Dr. Jones presses her lips together, standing up, and I expect her to say something in return, hell, maybe even a scolding in return, because I'd no doubt deserve that, but she doesn't get to do that, thanks to the sound of the bell ringing.

"I'm heading out of the city for a few days next week, and I'm not sure whether I'll be back till Wednesday, so I'll schedule our next session out with your father."

Again, I'm sure she anticipates a different response from me, but I'm only able to give her a meek nod as I push to my feet and follow her through the hall to the door to let her out and see who is ringing the doorbell. I highly doubt it's my father since he's working late tonight, but who knows with him? I wouldn't put forgetting his keys or something else at home and having to return back for it past him.

Clutching the knob between my fingers, I crack the door open without hesitation. My parents always advised me to peek through the peep hole first when I was younger, but back then, I also cared whether something happened to me or not.

The person that's standing on the porch, nervously stepping from one foot to the other, though?

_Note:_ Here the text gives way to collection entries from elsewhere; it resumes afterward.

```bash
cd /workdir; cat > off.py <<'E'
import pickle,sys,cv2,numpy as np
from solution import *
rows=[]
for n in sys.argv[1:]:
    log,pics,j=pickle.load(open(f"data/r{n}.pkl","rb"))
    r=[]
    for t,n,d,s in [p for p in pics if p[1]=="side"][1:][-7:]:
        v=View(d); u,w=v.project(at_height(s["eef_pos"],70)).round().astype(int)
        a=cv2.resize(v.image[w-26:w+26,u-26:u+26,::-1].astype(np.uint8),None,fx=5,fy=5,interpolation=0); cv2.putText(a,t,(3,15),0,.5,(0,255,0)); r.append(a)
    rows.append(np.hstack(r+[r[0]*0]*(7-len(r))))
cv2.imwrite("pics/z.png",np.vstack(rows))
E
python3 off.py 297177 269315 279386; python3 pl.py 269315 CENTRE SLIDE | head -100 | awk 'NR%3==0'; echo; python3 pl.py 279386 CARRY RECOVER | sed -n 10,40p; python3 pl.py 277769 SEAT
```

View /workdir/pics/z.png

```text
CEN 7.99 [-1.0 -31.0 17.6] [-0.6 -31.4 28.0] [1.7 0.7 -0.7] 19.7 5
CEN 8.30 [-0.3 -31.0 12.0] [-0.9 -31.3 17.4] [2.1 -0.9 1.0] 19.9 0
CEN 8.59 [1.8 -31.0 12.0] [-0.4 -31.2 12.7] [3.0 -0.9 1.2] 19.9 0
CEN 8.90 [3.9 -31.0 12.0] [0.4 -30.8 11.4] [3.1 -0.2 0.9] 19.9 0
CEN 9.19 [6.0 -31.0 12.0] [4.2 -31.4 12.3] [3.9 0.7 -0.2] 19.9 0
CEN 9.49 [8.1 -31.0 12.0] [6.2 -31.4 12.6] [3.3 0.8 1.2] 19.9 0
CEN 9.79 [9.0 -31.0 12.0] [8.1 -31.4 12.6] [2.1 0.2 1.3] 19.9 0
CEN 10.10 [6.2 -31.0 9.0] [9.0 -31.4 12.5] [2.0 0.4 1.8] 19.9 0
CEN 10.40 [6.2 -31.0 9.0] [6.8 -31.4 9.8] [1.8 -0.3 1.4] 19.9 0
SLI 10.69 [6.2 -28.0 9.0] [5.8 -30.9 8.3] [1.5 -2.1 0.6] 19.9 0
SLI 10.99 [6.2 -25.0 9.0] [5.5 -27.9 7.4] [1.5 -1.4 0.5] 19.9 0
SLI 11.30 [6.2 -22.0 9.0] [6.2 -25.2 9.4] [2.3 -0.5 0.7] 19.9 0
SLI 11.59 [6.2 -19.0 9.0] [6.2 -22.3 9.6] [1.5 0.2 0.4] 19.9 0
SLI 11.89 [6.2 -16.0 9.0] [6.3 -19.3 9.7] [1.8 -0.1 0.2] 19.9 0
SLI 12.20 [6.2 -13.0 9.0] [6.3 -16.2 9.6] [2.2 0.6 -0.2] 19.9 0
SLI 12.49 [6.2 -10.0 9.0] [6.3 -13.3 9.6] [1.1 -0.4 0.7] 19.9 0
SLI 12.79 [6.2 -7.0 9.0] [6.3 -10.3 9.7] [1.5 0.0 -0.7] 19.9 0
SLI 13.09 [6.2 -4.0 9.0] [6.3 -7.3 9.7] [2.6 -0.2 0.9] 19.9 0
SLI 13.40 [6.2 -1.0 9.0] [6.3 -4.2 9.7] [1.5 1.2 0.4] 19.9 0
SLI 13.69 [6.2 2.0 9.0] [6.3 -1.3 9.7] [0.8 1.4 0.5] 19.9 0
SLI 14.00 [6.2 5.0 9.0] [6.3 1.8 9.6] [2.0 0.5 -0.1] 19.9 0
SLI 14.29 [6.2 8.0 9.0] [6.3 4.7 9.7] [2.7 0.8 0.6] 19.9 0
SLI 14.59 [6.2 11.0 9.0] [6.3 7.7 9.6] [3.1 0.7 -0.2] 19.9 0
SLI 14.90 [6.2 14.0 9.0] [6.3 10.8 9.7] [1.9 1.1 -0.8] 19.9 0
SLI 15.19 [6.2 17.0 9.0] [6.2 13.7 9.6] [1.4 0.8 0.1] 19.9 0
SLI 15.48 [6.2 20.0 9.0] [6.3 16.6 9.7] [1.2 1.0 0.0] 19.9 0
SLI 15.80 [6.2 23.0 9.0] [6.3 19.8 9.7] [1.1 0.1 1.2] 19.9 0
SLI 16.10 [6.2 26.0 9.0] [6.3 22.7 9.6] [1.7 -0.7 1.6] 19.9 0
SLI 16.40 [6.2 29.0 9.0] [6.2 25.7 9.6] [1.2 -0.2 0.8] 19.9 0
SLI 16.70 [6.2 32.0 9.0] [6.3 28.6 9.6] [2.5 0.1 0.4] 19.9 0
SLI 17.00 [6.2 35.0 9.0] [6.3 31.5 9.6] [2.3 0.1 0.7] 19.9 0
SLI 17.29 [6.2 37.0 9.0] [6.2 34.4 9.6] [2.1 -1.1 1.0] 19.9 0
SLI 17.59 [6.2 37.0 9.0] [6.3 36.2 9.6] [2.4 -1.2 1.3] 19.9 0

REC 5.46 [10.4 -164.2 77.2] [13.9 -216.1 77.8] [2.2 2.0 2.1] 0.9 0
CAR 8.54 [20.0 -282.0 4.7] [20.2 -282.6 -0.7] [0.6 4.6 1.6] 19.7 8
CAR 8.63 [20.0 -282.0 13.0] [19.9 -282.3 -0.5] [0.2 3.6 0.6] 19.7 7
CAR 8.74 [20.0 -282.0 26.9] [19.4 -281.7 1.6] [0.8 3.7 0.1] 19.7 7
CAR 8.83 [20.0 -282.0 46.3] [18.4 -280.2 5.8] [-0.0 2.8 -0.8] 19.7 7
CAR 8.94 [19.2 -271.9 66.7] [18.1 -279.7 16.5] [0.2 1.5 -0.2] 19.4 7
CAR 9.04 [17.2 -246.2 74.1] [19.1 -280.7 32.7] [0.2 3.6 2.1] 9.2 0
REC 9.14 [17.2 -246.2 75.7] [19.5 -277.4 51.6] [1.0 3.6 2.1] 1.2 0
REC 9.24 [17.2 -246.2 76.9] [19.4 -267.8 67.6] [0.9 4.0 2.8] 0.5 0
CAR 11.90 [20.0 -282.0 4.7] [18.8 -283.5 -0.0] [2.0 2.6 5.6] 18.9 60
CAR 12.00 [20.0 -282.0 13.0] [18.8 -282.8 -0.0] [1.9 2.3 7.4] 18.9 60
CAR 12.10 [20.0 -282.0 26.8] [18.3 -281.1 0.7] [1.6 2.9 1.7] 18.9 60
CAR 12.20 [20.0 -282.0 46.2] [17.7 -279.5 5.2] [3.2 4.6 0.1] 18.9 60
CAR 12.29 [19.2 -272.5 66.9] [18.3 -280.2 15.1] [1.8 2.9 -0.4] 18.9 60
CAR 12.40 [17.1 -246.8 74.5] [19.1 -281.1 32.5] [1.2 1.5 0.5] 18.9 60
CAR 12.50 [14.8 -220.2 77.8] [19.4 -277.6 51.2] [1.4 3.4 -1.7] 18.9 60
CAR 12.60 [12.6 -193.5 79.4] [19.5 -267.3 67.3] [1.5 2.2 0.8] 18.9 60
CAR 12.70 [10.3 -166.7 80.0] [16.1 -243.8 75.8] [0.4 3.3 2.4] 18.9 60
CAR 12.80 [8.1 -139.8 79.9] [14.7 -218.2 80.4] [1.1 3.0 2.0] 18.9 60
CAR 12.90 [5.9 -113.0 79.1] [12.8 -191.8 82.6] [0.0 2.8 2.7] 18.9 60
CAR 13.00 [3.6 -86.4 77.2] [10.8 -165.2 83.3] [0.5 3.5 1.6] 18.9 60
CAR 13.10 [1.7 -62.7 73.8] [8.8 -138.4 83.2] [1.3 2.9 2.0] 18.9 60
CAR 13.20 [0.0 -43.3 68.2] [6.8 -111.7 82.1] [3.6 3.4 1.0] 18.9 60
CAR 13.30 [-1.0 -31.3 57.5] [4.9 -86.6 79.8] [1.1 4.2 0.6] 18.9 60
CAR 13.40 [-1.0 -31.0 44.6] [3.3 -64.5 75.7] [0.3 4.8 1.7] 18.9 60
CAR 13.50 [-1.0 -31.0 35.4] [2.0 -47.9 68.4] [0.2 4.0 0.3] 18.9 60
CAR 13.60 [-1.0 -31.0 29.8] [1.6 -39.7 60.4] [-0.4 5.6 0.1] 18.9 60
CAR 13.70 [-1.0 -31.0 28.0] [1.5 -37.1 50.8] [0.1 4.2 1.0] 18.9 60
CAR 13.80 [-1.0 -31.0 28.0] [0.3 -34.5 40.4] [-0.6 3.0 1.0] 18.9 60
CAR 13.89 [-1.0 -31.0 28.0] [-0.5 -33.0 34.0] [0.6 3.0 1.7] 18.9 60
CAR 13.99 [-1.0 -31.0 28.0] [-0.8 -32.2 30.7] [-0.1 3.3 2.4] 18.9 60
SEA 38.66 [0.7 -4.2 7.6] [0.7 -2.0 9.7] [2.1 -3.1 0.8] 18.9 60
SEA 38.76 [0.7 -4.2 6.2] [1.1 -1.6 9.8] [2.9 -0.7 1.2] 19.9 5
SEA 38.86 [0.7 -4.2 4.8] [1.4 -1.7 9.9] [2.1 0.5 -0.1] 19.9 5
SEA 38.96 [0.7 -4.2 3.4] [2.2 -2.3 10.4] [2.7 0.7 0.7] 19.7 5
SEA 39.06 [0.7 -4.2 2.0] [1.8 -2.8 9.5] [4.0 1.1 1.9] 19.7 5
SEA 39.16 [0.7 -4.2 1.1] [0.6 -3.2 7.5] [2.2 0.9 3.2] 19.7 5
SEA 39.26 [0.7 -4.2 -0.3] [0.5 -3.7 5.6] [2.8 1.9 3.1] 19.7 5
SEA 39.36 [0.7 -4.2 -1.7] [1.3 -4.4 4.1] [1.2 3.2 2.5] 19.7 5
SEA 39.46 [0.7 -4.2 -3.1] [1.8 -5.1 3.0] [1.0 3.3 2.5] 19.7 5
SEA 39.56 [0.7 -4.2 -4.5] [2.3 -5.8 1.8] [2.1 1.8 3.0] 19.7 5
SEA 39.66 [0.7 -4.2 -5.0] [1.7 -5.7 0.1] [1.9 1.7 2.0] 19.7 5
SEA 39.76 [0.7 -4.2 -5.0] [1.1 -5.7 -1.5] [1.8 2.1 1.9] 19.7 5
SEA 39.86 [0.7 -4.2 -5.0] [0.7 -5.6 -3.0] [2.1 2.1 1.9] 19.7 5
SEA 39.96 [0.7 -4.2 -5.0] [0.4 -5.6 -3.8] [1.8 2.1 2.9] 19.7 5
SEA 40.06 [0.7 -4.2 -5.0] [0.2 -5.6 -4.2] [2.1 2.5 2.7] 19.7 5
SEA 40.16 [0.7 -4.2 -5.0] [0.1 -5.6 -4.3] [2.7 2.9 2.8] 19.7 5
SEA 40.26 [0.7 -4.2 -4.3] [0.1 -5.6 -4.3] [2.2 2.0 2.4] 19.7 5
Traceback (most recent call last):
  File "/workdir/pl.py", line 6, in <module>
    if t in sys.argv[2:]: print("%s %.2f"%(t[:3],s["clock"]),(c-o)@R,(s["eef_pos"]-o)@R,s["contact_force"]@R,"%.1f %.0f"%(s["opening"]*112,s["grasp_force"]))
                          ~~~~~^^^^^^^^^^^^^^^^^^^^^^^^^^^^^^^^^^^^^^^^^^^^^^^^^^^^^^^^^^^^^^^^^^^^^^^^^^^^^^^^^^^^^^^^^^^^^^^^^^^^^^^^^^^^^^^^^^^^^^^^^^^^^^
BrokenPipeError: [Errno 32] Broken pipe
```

Is as far from a threat as possible. Oh wait, I take that back. Especially since I still haven't figured out anything new about what went down with Courtney, and his mother is the one leading her trial case.

"Hey," Timothy gives me a nod as he looks up from the ground, pushing his hands into the pockets of his jean jacket. I greet him back, and step aside to let Dr. Jones pass. Noticing her, he greets her with polite, "Hello," and I try to remember the last time when I experienced him being polite to someone, since as far as I can remember, Timothy never really cared about formalities and such.

"I'll see you, Collin," Dr. Jones says before ascending the porch steps and I clarify with, "Yeah. Bye." because really, what else am I supposed to say?

I watch her walk to her car across the cobblestone pavement, suddenly feeling a strange emptiness in my stomach upon being alone with Timothy. I know that I wanted to talk to him, I told him as much, but I'm not sure I'm ready for all the answers.

If he's willing to give them, that is.

"Uh, can I come in?" Tim asks, prompting me to flick my eyes back to him.

"Yeah, sure." I step in, and he follows me inside.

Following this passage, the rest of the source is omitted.